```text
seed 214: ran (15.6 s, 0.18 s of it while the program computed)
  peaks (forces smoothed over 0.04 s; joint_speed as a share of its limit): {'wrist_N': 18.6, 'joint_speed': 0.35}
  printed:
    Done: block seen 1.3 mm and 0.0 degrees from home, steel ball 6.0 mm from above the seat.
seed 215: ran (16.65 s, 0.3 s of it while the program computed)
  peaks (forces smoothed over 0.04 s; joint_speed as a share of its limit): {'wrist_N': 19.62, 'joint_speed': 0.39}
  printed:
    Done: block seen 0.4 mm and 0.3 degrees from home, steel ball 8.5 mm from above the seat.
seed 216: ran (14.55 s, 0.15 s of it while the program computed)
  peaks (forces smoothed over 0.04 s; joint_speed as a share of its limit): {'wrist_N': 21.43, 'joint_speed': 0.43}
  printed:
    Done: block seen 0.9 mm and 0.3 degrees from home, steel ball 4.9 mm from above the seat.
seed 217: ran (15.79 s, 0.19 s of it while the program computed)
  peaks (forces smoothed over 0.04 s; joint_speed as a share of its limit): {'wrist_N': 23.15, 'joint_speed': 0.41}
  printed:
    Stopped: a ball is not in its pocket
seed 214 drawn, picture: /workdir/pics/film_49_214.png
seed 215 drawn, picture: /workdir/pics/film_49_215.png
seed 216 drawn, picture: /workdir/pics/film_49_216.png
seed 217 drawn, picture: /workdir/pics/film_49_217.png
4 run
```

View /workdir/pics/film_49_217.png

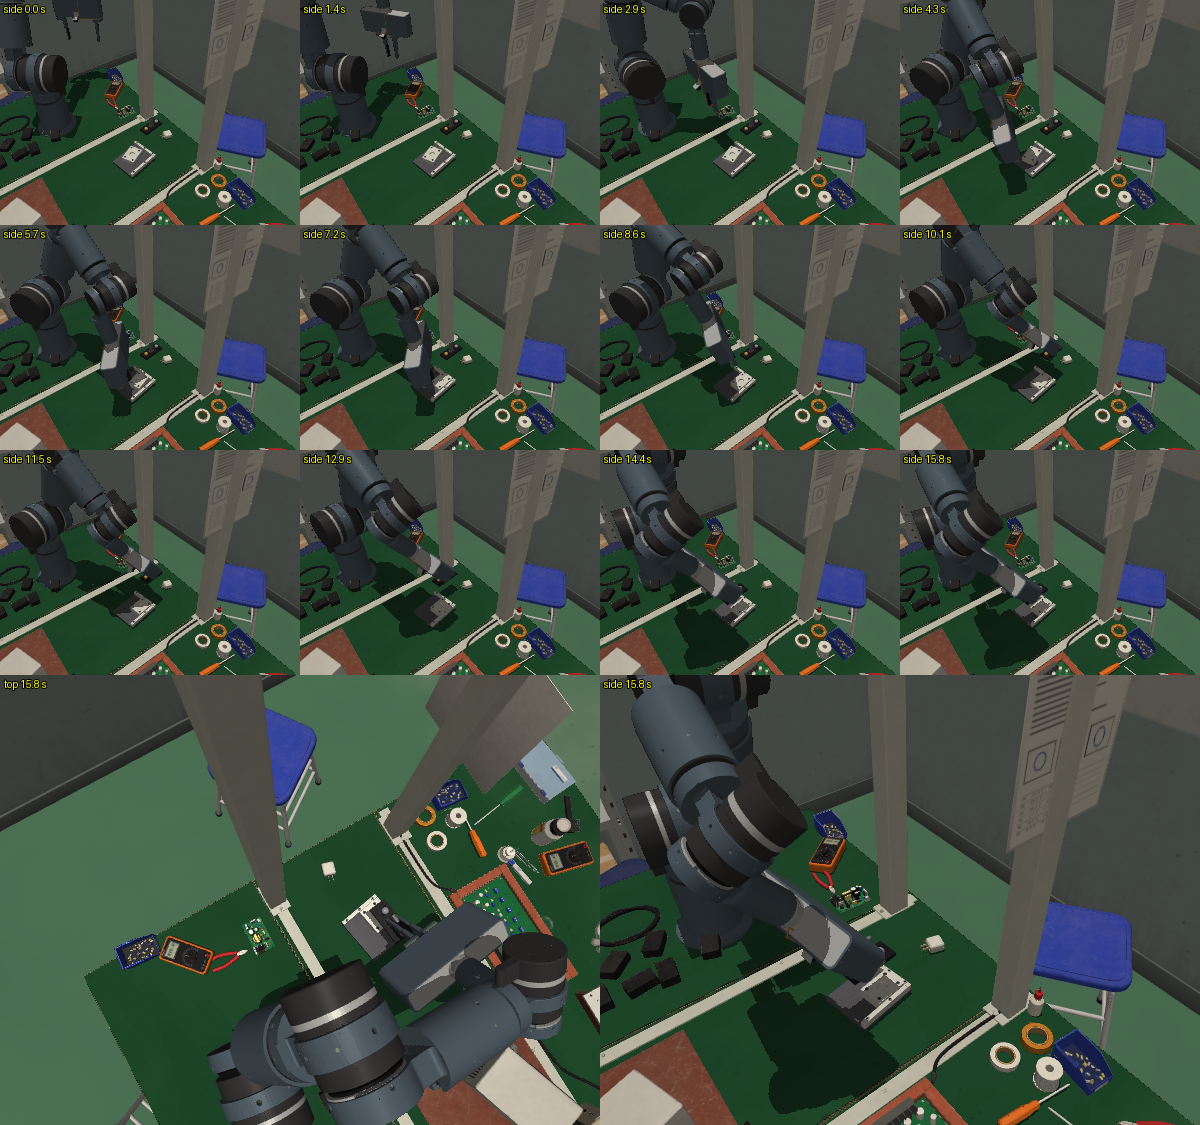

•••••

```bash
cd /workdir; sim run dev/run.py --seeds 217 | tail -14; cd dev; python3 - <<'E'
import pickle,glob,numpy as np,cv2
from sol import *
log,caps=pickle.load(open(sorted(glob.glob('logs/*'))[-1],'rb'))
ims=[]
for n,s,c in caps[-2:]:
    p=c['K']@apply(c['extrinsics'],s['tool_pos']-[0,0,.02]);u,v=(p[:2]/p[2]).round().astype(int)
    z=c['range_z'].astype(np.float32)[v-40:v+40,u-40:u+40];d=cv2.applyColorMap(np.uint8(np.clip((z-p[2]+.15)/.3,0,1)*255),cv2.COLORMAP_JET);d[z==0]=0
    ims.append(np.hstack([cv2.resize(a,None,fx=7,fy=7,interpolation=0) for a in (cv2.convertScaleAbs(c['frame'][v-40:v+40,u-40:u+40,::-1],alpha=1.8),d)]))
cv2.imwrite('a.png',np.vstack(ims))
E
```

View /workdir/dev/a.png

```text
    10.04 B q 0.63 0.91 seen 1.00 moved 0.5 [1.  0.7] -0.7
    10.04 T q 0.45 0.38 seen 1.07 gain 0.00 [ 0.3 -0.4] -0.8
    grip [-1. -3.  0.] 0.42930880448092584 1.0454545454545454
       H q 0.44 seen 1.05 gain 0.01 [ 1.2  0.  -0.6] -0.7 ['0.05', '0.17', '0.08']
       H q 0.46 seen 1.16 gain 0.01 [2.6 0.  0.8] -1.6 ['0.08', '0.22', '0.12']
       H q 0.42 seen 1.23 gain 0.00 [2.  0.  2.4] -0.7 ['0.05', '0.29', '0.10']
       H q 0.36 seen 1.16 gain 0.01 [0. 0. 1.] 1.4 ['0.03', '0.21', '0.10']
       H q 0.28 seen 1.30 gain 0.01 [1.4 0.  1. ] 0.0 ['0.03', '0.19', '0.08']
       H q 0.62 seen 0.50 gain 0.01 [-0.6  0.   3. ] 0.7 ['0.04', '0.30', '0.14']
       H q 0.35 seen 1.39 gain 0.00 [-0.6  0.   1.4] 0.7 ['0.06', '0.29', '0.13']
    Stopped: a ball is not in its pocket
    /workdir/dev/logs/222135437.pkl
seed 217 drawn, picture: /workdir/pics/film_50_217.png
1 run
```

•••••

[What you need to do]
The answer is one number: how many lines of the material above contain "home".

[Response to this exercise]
3